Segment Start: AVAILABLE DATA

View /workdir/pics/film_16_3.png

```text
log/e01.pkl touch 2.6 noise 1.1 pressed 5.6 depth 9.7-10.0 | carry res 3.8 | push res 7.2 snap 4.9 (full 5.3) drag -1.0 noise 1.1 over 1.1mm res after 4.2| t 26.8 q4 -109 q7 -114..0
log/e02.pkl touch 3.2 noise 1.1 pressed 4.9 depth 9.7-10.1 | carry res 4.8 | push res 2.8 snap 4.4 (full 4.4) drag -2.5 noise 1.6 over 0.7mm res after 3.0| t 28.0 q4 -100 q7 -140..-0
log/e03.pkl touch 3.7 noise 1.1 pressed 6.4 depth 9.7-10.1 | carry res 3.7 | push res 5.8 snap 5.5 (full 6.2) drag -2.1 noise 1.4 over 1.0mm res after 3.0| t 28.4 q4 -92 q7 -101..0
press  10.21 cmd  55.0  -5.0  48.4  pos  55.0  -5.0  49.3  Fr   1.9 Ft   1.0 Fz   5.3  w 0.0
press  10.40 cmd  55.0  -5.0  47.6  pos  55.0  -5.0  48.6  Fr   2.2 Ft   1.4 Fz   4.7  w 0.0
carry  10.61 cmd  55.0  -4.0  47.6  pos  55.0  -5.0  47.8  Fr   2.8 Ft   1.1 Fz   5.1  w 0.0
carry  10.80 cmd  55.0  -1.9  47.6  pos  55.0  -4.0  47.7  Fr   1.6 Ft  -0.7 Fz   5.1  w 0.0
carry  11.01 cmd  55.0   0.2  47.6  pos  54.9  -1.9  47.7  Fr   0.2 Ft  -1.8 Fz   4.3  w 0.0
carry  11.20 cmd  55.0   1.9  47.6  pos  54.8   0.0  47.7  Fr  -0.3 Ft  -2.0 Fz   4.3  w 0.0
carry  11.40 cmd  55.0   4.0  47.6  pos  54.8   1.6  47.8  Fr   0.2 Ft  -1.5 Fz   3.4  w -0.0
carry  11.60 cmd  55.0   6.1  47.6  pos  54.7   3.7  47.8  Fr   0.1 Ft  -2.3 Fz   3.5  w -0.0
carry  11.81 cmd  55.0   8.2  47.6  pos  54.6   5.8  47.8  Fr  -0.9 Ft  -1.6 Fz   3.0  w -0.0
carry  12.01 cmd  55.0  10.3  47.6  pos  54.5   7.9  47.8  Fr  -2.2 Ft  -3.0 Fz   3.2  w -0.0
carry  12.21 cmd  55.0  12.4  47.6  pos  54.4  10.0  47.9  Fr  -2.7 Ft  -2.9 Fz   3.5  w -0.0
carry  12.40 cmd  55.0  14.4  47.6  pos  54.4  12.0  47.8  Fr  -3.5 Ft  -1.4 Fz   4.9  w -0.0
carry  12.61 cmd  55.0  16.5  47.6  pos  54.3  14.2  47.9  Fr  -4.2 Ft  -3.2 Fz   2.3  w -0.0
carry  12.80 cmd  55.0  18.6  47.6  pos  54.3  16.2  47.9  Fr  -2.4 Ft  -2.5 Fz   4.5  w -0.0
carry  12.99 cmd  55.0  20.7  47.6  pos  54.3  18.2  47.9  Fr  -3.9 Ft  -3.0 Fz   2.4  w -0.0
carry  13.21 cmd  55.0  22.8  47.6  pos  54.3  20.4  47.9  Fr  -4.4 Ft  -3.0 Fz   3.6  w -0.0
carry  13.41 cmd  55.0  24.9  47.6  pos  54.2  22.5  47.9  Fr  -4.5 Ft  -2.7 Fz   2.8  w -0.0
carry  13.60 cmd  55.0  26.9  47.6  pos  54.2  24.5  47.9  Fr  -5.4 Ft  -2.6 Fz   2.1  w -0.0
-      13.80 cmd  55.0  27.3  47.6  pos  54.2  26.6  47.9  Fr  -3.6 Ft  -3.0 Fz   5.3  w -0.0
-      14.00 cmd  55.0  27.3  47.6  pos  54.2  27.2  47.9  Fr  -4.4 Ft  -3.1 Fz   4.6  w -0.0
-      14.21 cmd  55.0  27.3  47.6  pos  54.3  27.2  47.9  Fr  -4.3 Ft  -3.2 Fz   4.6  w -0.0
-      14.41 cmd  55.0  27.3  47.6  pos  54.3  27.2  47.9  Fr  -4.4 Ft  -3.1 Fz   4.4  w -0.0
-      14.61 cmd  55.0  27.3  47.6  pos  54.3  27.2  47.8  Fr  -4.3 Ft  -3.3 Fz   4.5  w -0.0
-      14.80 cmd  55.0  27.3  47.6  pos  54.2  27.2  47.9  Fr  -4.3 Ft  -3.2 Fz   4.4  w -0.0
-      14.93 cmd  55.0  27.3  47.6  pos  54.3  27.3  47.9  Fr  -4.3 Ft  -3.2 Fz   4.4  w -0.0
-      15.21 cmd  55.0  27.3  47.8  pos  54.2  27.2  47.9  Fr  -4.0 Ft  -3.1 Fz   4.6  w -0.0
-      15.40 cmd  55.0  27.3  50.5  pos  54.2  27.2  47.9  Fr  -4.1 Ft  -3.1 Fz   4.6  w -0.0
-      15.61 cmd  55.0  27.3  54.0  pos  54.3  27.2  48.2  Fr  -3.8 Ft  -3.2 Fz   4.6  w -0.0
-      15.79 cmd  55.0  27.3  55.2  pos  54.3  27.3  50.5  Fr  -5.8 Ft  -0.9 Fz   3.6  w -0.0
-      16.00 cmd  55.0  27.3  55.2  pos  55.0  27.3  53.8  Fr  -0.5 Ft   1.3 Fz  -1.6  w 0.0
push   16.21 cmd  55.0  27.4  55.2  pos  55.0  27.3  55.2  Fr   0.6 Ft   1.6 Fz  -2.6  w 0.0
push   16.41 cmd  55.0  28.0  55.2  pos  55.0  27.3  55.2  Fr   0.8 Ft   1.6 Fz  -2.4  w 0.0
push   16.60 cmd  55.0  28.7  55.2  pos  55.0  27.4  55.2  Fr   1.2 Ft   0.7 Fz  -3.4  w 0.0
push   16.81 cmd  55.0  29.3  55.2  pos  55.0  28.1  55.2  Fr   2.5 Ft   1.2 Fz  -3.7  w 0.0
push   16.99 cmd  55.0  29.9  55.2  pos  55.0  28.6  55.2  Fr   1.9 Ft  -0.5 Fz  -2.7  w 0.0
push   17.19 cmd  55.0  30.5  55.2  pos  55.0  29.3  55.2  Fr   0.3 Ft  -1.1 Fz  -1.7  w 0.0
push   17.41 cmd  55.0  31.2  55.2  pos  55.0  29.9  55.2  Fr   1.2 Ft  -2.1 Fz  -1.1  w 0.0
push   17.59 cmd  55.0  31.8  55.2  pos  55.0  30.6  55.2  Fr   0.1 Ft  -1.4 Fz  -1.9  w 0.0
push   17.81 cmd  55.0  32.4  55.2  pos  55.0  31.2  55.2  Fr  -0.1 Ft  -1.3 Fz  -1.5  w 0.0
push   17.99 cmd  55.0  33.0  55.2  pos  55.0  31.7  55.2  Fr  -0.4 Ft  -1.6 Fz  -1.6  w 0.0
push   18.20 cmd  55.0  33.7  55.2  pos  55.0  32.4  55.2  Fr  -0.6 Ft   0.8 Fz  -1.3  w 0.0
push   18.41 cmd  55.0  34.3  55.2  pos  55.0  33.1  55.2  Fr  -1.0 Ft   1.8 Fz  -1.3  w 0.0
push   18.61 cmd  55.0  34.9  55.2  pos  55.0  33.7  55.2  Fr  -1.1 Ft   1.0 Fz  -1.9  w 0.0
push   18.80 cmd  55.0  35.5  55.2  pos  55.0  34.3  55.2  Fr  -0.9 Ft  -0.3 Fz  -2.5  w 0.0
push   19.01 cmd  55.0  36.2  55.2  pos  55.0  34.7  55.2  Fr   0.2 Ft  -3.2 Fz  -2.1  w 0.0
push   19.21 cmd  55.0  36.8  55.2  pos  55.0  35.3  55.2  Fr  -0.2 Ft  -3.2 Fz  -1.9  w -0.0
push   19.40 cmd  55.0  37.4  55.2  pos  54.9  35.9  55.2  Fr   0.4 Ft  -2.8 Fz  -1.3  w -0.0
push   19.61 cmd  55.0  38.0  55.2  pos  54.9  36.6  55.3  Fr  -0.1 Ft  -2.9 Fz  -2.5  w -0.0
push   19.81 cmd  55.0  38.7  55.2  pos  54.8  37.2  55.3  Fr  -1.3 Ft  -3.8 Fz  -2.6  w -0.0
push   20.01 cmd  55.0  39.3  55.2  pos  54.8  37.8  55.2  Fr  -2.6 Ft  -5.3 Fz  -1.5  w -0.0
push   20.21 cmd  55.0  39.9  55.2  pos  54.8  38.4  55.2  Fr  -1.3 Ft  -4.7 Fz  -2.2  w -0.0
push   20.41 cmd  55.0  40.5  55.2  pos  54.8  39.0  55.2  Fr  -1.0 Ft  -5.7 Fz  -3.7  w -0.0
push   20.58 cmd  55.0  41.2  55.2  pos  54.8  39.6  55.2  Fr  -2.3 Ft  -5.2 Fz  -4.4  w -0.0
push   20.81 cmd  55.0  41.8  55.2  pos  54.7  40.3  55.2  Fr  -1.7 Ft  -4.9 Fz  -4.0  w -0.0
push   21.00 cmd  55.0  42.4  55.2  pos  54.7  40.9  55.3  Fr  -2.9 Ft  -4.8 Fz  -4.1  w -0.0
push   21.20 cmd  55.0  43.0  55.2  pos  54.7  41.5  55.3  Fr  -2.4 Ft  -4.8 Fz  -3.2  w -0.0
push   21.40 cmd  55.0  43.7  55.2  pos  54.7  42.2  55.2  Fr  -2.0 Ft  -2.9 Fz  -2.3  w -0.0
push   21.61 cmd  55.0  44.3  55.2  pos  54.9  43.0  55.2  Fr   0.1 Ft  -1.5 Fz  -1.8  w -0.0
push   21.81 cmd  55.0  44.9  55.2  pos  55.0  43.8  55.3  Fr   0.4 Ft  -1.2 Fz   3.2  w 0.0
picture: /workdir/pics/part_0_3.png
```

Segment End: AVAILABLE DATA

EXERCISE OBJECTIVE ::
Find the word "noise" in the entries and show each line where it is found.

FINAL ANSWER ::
log/e01.pkl touch 2.6 noise 1.1 pressed 5.6 depth 9.7-10.0 | carry res 3.8 | push res 7.2 snap 4.9 (full 5.3) drag -1.0 noise 1.1 over 1.1mm res after 4.2| t 26.8 q4 -109 q7 -114..0
log/e02.pkl touch 3.2 noise 1.1 pressed 4.9 depth 9.7-10.1 | carry res 4.8 | push res 2.8 snap 4.4 (full 4.4) drag -2.5 noise 1.6 over 0.7mm res after 3.0| t 28.0 q4 -100 q7 -140..-0
log/e03.pkl touch 3.7 noise 1.1 pressed 6.4 depth 9.7-10.1 | carry res 3.7 | push res 5.8 snap 5.5 (full 6.2) drag -2.1 noise 1.4 over 1.0mm res after 3.0| t 28.4 q4 -92 q7 -101..0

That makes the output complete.